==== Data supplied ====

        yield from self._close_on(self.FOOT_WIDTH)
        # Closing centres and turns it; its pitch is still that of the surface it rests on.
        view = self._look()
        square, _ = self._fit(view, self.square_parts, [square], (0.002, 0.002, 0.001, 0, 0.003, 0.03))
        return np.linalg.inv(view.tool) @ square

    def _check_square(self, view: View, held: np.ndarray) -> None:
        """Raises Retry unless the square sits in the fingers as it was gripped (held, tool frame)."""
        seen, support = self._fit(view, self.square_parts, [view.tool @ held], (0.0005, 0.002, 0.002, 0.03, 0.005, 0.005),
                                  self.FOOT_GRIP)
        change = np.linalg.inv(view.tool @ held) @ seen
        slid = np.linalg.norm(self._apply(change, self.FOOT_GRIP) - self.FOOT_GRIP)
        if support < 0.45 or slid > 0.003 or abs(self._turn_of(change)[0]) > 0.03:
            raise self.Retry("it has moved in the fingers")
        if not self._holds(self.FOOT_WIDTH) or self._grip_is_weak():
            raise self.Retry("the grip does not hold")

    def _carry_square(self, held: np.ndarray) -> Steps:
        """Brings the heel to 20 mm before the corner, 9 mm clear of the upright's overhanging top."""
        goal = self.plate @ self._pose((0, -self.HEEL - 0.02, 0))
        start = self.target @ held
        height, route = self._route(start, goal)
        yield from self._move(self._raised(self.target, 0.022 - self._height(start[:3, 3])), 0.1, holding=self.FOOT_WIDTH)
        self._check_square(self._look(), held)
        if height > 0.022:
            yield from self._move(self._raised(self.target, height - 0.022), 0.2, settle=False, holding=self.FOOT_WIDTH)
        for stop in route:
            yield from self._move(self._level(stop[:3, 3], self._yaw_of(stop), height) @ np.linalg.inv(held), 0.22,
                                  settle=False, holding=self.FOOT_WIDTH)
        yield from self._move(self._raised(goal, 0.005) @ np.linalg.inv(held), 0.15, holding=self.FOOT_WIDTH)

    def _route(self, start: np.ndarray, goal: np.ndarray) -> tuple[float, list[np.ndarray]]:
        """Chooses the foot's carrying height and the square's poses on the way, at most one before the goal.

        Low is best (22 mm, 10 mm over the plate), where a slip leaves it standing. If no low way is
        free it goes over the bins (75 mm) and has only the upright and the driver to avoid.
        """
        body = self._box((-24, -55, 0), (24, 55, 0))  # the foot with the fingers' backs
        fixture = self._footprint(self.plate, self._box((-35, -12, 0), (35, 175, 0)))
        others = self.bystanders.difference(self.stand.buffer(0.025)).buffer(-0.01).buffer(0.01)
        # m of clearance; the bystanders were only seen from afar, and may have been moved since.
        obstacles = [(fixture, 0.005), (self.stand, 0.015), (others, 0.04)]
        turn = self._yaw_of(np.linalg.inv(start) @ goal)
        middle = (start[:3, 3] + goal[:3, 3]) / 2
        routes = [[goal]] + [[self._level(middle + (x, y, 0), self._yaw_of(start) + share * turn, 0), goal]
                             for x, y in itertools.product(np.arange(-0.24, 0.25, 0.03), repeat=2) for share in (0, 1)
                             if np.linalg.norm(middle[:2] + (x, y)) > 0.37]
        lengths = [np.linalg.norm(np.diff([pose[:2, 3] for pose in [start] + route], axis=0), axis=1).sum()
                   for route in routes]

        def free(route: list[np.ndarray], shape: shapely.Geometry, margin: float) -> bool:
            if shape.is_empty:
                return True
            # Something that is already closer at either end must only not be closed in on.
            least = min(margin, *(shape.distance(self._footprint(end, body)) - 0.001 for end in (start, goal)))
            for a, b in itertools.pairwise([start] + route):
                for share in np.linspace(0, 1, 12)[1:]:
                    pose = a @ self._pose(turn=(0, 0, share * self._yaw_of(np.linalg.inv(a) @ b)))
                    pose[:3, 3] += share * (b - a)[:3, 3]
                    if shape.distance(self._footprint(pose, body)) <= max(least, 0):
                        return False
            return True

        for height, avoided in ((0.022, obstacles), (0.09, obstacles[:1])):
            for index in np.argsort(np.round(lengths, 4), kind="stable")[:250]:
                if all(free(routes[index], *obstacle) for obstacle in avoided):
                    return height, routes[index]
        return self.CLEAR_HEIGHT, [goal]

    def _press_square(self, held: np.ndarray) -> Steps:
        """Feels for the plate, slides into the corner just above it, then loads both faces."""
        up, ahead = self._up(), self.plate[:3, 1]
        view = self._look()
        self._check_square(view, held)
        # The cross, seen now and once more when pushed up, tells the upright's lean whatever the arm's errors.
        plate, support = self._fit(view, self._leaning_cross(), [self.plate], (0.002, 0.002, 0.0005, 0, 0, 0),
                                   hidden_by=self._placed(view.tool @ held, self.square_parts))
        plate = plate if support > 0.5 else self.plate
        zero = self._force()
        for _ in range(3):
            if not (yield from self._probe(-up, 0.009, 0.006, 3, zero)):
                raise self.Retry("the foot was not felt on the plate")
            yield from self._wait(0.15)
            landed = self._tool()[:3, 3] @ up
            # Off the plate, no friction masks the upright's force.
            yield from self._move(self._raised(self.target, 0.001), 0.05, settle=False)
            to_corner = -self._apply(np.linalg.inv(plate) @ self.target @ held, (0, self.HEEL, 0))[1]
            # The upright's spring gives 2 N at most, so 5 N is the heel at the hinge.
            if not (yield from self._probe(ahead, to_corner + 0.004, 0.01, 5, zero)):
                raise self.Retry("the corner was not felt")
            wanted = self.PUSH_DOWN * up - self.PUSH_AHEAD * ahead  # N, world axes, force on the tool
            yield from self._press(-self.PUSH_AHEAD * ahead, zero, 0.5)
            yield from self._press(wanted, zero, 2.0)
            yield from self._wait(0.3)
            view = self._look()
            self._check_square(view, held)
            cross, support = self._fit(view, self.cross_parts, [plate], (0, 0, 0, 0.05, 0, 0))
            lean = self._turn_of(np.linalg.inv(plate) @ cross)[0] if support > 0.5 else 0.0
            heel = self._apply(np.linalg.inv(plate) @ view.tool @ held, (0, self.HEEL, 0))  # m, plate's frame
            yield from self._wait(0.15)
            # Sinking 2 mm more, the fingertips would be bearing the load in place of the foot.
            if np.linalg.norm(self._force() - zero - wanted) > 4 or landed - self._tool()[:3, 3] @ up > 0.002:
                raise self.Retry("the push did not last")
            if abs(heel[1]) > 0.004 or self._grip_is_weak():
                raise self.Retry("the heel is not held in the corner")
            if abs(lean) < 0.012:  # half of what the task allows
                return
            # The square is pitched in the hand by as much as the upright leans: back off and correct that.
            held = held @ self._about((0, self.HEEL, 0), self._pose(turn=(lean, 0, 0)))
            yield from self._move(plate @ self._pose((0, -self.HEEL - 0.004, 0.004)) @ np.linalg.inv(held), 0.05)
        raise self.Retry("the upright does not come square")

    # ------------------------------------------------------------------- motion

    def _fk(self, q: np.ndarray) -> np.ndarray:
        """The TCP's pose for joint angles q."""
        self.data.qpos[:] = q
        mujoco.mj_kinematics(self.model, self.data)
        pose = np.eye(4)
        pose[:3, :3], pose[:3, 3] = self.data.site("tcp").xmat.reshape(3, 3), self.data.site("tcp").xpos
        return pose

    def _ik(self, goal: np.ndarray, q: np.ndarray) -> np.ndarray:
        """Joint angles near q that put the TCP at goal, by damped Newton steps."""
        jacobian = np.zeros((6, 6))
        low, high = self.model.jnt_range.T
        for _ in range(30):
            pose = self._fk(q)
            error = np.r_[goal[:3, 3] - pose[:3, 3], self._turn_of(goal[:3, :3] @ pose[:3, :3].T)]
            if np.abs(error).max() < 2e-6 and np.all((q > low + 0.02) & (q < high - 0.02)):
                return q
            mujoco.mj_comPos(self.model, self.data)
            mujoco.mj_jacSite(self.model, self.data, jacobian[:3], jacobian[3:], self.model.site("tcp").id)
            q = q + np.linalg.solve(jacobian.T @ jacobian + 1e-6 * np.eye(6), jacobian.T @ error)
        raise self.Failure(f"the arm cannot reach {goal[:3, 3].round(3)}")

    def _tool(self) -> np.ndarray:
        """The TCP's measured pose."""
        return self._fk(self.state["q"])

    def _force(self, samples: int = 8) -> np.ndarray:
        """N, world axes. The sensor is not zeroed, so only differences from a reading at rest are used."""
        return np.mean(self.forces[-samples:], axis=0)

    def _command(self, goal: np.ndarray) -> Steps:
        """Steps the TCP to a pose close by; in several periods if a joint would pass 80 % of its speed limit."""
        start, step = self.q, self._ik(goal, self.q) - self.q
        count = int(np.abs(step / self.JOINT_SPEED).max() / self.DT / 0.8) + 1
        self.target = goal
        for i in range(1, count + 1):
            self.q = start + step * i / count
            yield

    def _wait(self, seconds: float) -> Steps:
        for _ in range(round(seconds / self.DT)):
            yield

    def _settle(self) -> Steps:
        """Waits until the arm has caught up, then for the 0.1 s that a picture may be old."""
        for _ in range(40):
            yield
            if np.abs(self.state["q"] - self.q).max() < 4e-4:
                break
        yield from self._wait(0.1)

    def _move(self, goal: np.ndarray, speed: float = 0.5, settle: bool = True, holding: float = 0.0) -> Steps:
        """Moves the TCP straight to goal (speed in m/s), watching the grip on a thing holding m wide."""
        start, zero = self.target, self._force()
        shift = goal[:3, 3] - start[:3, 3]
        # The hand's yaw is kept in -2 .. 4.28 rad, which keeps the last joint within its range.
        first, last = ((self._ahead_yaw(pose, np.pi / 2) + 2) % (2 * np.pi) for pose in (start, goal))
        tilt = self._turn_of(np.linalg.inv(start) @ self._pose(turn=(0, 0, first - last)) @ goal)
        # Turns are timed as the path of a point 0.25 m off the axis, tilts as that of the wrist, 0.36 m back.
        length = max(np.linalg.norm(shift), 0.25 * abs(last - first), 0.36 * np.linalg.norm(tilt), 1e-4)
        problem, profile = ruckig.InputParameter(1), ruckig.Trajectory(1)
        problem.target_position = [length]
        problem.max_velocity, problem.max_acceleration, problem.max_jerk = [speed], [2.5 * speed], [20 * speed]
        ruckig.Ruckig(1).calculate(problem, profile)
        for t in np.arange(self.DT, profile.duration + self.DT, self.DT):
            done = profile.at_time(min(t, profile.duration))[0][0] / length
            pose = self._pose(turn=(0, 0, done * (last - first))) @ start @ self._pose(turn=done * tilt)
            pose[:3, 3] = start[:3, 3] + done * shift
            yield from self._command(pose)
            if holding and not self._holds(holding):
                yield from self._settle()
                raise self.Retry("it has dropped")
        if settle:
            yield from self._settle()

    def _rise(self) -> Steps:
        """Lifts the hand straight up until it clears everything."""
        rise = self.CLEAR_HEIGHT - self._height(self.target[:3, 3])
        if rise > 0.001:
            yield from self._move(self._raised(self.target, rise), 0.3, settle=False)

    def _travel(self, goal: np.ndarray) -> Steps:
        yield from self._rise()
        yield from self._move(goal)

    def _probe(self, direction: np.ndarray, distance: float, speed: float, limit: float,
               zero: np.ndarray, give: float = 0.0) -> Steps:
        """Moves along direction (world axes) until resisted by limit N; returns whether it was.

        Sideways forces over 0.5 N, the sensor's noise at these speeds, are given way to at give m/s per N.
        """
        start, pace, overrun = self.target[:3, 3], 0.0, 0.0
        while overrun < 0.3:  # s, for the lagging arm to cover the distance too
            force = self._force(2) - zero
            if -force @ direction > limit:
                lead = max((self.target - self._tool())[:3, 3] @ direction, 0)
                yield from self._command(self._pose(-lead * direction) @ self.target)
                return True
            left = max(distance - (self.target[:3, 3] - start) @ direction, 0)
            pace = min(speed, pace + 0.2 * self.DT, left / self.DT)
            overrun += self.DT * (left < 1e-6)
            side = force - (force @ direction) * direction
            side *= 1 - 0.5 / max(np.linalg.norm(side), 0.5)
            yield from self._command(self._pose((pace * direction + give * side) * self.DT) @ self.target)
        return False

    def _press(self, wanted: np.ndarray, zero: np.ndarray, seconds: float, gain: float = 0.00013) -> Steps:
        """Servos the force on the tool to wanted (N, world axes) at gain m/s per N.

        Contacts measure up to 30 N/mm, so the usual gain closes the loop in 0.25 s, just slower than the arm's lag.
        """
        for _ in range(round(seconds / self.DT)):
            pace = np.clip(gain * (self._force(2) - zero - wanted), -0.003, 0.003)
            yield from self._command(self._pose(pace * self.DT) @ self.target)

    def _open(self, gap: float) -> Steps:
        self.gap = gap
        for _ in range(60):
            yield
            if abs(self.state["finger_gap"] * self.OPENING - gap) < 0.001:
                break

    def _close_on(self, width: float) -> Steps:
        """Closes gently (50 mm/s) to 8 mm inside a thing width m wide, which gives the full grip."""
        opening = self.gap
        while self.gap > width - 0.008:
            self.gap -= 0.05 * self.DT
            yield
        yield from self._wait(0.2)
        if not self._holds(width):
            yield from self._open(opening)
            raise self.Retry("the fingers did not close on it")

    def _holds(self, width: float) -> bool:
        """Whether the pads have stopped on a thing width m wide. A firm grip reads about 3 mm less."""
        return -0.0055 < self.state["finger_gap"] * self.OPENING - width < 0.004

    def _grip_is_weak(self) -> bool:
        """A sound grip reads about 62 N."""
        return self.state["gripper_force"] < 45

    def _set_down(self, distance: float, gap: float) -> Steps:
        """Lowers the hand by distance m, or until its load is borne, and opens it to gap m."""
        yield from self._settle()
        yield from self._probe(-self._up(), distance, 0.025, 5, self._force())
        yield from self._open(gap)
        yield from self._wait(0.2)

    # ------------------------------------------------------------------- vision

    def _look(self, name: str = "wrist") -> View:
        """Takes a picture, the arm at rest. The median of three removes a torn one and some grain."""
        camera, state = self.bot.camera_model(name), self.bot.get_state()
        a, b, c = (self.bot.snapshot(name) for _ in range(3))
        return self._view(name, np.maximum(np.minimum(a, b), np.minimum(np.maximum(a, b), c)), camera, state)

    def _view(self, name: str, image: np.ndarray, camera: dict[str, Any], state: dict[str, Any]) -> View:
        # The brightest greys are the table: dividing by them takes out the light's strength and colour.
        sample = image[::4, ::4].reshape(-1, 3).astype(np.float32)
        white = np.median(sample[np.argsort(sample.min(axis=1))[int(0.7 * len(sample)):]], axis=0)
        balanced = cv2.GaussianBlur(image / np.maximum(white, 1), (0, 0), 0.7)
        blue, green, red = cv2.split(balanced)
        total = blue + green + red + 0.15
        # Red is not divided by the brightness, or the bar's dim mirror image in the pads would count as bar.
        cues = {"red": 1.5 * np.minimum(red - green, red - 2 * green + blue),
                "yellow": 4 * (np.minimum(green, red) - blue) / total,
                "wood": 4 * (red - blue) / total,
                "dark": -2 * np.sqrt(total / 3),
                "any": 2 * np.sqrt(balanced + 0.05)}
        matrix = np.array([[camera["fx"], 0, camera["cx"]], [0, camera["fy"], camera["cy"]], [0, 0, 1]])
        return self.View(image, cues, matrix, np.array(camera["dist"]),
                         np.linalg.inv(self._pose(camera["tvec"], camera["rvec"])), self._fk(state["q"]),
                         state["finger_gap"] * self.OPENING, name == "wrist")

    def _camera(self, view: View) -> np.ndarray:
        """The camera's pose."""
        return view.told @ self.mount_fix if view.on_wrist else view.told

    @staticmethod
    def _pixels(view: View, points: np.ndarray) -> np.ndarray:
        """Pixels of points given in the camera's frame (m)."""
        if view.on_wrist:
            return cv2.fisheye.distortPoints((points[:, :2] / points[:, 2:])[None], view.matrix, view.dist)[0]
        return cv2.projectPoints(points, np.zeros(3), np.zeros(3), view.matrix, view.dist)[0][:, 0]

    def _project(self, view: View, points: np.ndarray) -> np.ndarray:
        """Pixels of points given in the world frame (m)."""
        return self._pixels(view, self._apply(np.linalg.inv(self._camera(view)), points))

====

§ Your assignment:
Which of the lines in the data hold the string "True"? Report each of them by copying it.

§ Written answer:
                return True
            return True
    def _move(self, goal: np.ndarray, speed: float = 0.5, settle: bool = True, holding: float = 0.0) -> Steps:
                return True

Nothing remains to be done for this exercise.